Aug 8, 2009

The Reformation always has crossed cultural lines

The ecclesiastical calendar developed for the new Lutheran Service Book has some interesting additions. For instance, July 30 has been designated a day of commemoration for the English Lutheran martyr, Robert Barnes. I thought of Barnes on that day, and also of two Spanish-speaking heroes of the Reformation, Casiodoro de Reina and Juan de Frias. It is good to remember such people because:

  • Their stories show the Reformation was an international movement that crossed boundaries of culture and language.
  • The Reformation was an ecumenical movement in the true sense of calling all Christians away from false doctrine and back to the Holy Scriptures.
  • We are reminded that martyrdom is not something that only happened in the first century A.D., but continues to this day.
  • And, indeed, religious liberty and the ability to read and study the Bible for ourselves are gifts for which some paid the highest price.

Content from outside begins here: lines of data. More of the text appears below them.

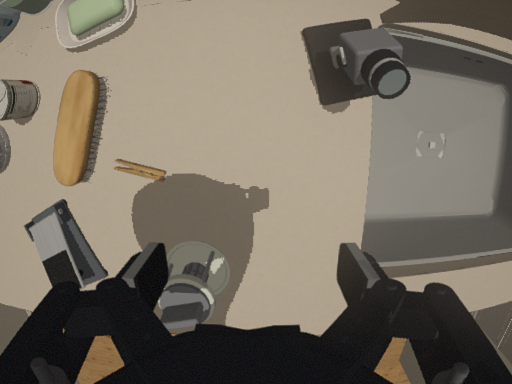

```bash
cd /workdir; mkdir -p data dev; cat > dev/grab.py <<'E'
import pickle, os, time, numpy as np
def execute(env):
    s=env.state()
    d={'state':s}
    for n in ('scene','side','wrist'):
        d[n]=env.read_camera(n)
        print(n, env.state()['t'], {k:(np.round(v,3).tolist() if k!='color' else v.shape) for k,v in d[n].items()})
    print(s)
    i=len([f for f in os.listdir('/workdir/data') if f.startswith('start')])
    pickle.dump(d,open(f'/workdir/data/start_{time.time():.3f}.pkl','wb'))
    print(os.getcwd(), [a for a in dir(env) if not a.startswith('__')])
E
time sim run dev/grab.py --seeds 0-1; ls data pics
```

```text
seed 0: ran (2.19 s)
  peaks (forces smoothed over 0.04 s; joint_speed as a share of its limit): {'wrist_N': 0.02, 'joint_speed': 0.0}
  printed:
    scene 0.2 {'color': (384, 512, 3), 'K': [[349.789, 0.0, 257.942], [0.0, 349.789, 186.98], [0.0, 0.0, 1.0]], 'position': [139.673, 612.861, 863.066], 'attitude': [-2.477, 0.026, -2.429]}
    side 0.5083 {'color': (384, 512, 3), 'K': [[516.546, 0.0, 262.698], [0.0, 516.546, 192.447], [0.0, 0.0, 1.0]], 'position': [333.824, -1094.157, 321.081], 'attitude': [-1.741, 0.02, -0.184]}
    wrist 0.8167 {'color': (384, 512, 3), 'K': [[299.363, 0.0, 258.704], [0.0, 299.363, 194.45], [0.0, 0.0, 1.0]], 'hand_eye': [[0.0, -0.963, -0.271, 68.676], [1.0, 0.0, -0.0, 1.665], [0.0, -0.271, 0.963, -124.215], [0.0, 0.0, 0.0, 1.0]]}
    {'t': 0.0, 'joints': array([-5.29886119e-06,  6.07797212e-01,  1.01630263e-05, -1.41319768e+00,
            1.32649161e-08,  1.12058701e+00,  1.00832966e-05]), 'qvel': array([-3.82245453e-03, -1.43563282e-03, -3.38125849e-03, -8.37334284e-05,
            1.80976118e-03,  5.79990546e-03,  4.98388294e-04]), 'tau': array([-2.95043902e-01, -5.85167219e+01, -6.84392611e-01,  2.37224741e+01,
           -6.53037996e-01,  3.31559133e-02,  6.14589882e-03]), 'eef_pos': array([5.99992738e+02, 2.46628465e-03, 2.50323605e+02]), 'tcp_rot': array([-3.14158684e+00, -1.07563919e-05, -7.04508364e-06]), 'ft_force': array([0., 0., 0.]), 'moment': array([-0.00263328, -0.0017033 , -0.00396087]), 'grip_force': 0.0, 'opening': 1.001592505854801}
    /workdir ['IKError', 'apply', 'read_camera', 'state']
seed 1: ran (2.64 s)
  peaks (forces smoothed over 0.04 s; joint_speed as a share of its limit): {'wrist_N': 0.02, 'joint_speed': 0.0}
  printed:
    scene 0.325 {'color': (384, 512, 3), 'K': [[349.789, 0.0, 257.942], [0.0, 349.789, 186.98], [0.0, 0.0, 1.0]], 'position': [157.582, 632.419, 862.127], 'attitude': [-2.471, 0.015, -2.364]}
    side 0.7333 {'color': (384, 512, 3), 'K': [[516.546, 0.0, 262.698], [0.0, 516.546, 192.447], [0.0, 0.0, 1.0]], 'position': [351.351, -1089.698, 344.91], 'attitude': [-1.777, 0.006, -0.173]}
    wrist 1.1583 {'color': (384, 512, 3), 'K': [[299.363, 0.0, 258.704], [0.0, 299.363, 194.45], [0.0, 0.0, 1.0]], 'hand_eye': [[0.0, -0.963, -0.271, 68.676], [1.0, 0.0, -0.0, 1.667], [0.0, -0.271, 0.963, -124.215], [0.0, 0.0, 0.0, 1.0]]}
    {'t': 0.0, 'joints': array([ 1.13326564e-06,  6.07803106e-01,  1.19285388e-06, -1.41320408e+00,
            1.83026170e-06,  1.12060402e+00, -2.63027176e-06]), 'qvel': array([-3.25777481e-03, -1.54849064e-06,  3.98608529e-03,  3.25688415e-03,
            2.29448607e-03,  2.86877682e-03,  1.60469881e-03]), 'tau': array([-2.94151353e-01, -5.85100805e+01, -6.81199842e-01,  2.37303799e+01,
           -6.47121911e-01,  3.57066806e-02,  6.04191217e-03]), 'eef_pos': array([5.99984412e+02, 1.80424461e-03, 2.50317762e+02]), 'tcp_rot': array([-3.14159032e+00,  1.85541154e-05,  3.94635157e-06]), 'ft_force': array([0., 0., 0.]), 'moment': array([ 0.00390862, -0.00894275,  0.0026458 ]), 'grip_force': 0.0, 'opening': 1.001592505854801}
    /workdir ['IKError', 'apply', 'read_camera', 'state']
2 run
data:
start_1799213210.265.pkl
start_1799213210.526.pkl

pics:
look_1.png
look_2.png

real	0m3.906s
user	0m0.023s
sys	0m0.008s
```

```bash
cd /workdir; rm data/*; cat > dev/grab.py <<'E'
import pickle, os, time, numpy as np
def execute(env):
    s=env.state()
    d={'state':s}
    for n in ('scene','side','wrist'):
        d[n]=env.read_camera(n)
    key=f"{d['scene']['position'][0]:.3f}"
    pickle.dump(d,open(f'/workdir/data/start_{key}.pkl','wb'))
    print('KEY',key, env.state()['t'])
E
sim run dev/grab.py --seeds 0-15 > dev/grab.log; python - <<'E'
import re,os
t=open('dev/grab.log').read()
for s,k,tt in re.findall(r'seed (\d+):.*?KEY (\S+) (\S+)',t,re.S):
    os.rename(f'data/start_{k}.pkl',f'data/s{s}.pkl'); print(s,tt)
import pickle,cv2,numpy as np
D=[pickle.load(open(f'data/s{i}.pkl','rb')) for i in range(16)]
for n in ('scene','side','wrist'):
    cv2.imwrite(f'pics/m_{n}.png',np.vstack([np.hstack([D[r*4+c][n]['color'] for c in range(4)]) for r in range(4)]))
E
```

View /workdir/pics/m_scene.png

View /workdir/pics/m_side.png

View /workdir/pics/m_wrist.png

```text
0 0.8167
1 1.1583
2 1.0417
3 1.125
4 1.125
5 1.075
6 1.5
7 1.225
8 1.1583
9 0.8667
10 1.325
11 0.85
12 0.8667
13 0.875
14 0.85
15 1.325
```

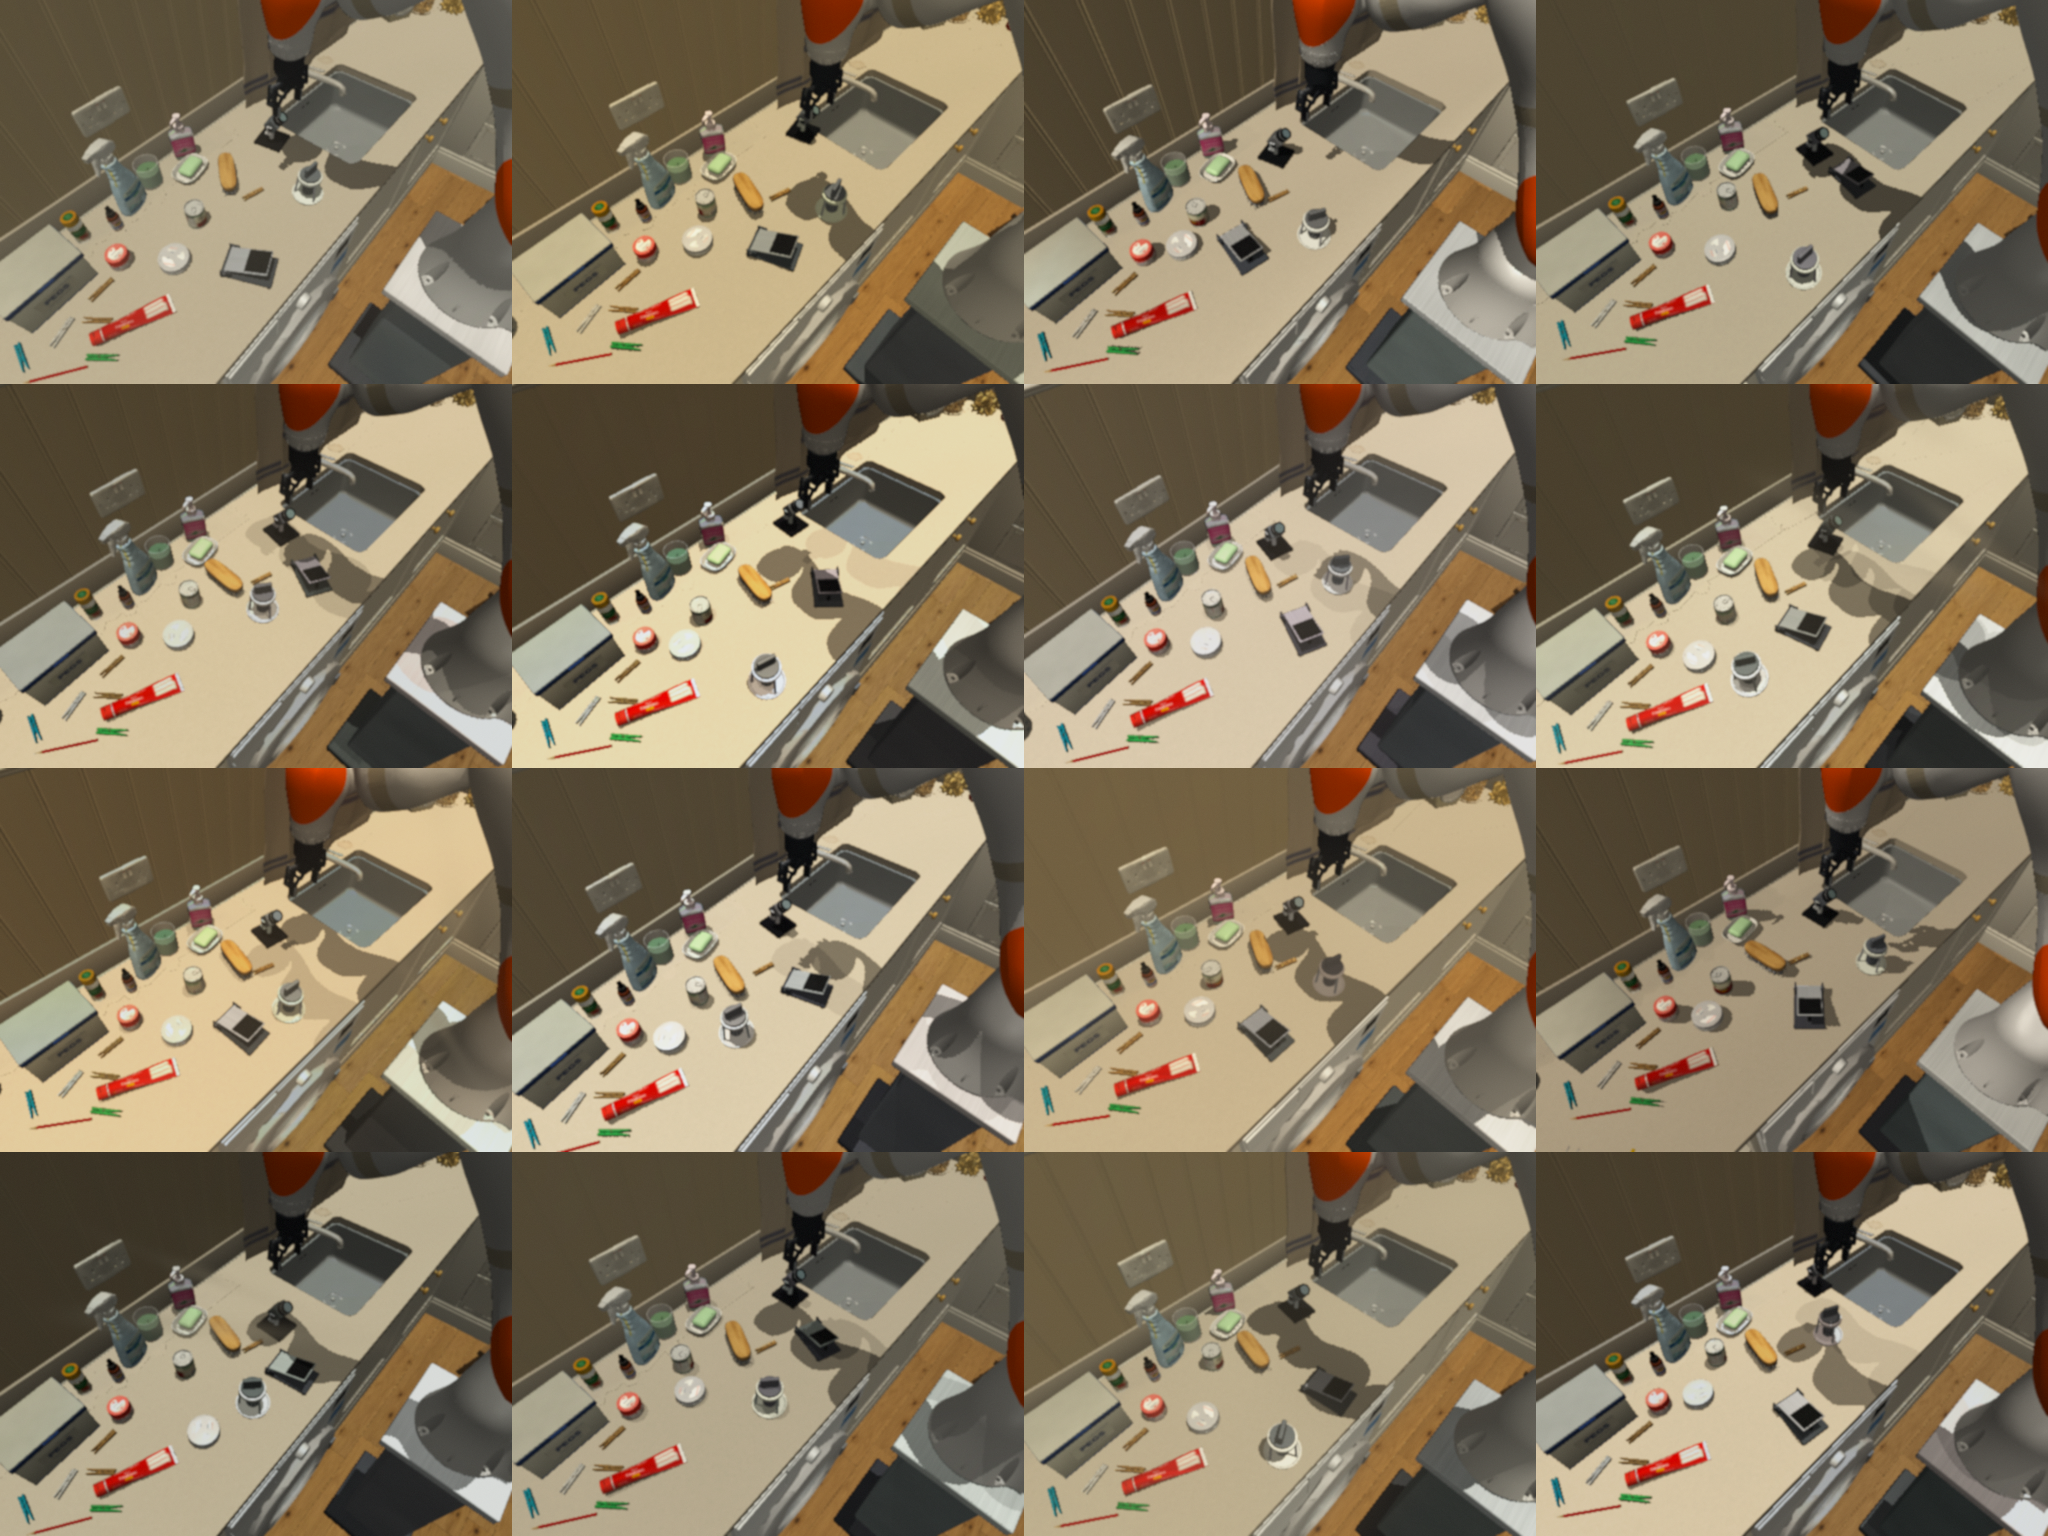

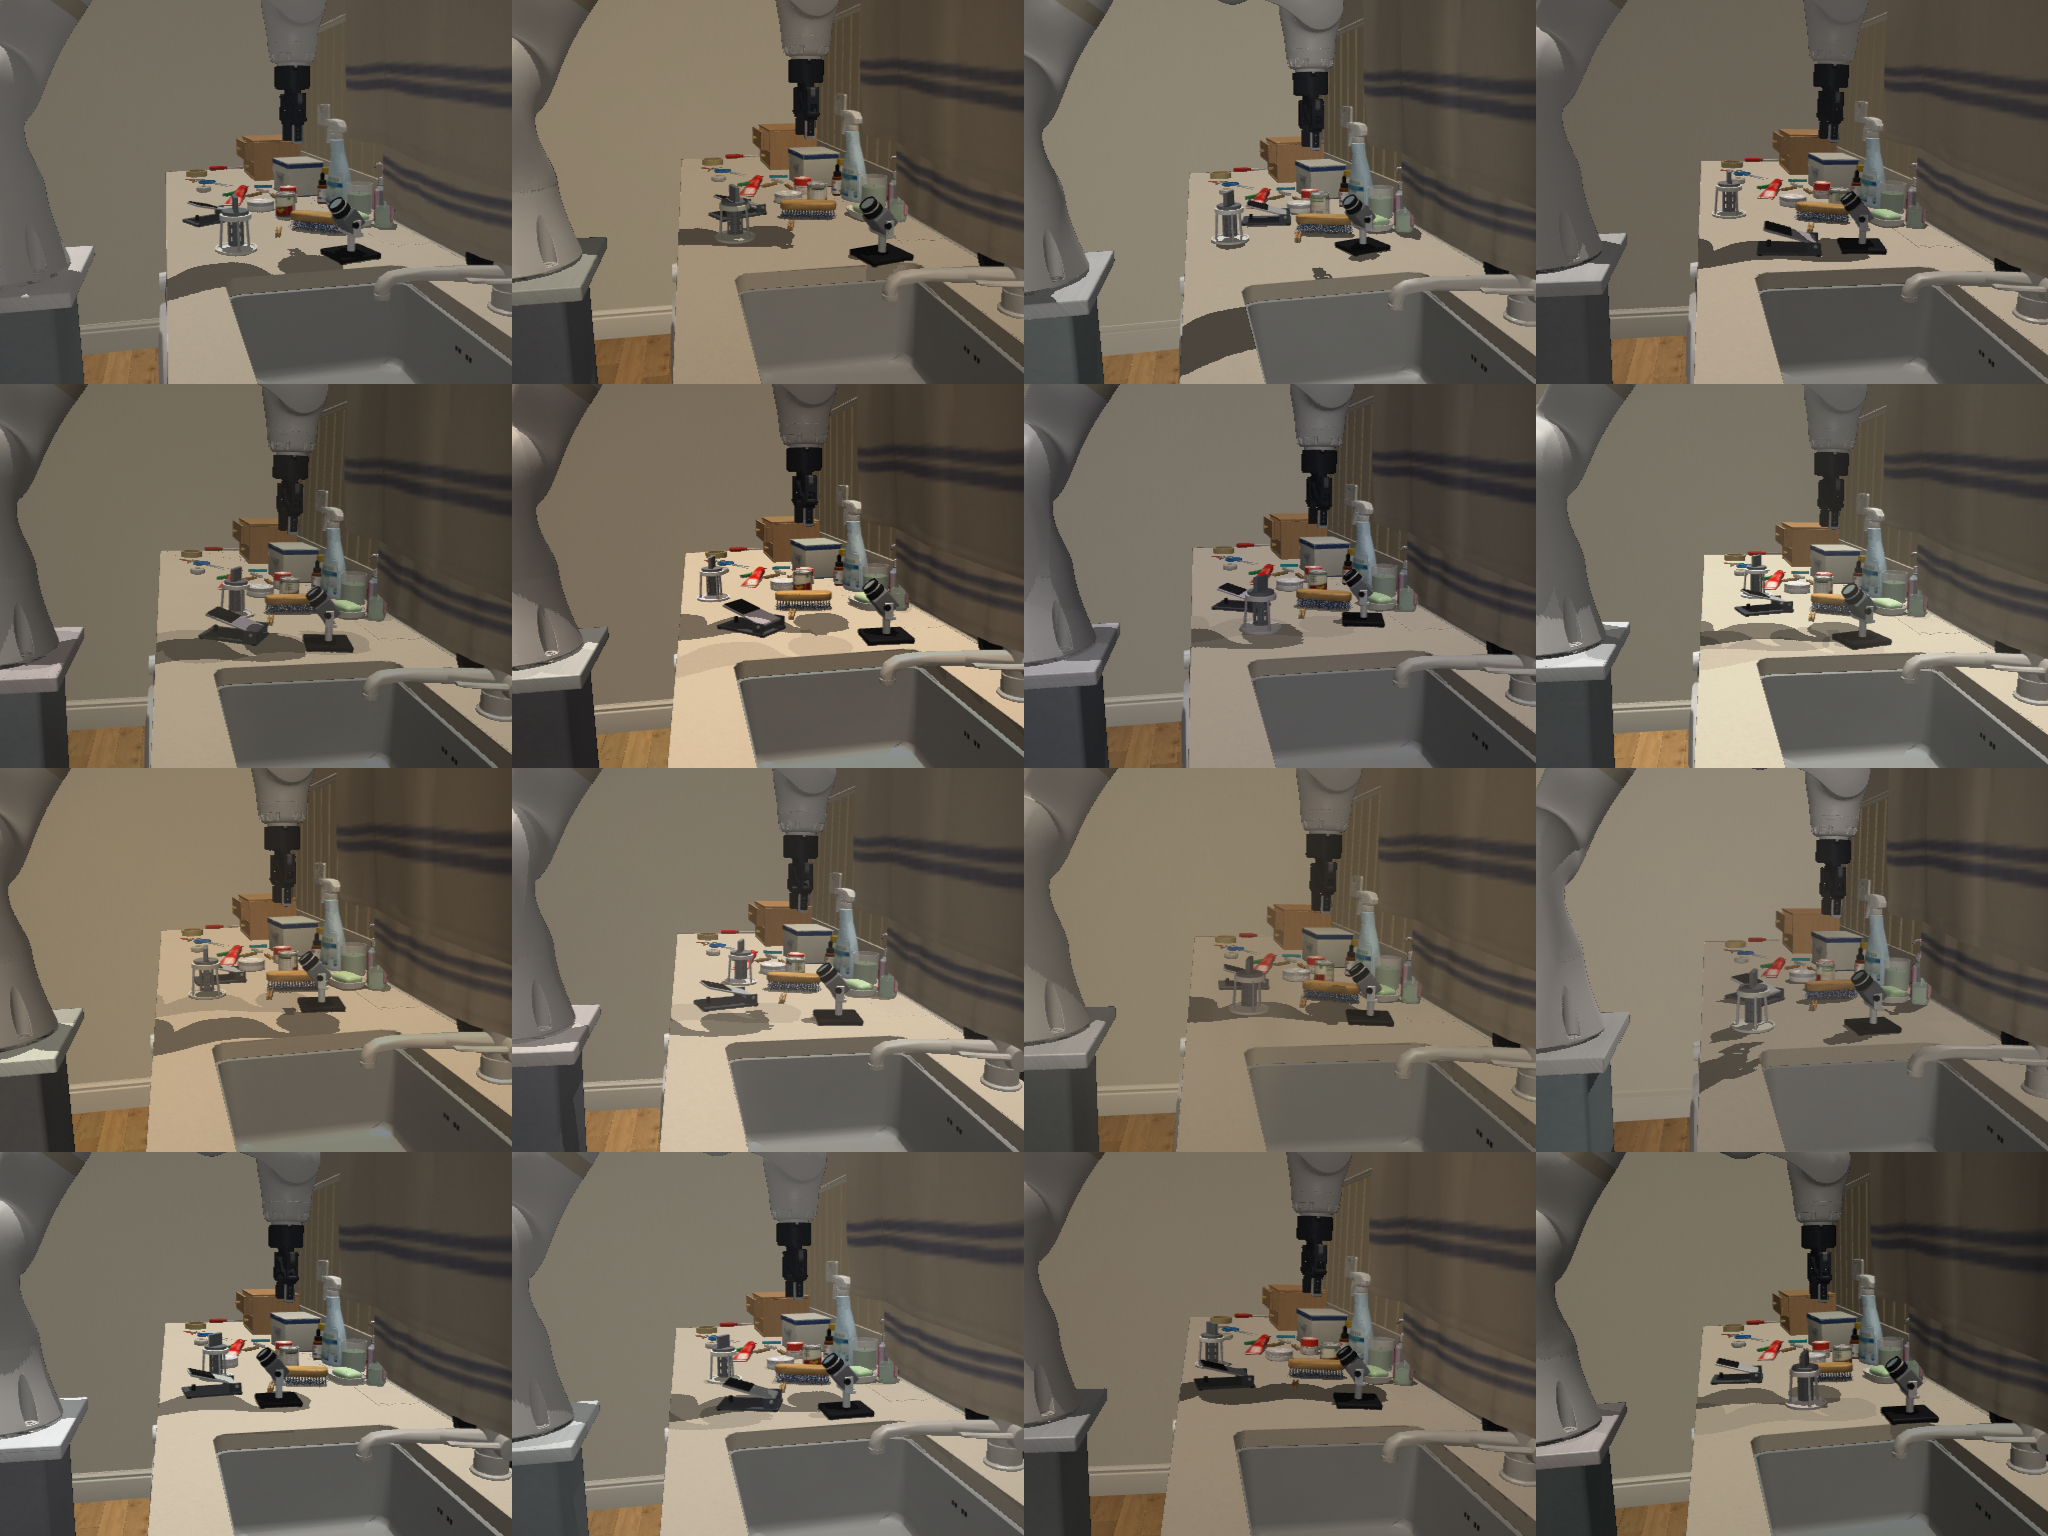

Let's start with the remarkable life of Robert Barnes and I will continue with the others in future posts.

Robert Barnes was born in Norfolk, England, in 1495. As a young man, Barnes joined the Augustinian Order as a friar and became prior of the Augustinian monastery in Cambridge, England, and, in 1523 earned his doctorate in divinity from the University of Cambridge. He also studied at the University of Louvain in Belgium from 1514 to 1521, where he may have had his initial exposure to the works of Luther and Erasmus (one of the Belgian university's distinguished alumni).

While at Cambridge, Barnes become a prominent member of a group of scholars that would gather after-hours at the White Horse Inn for Bible reading and lively discussion of the writings of Martin Luther.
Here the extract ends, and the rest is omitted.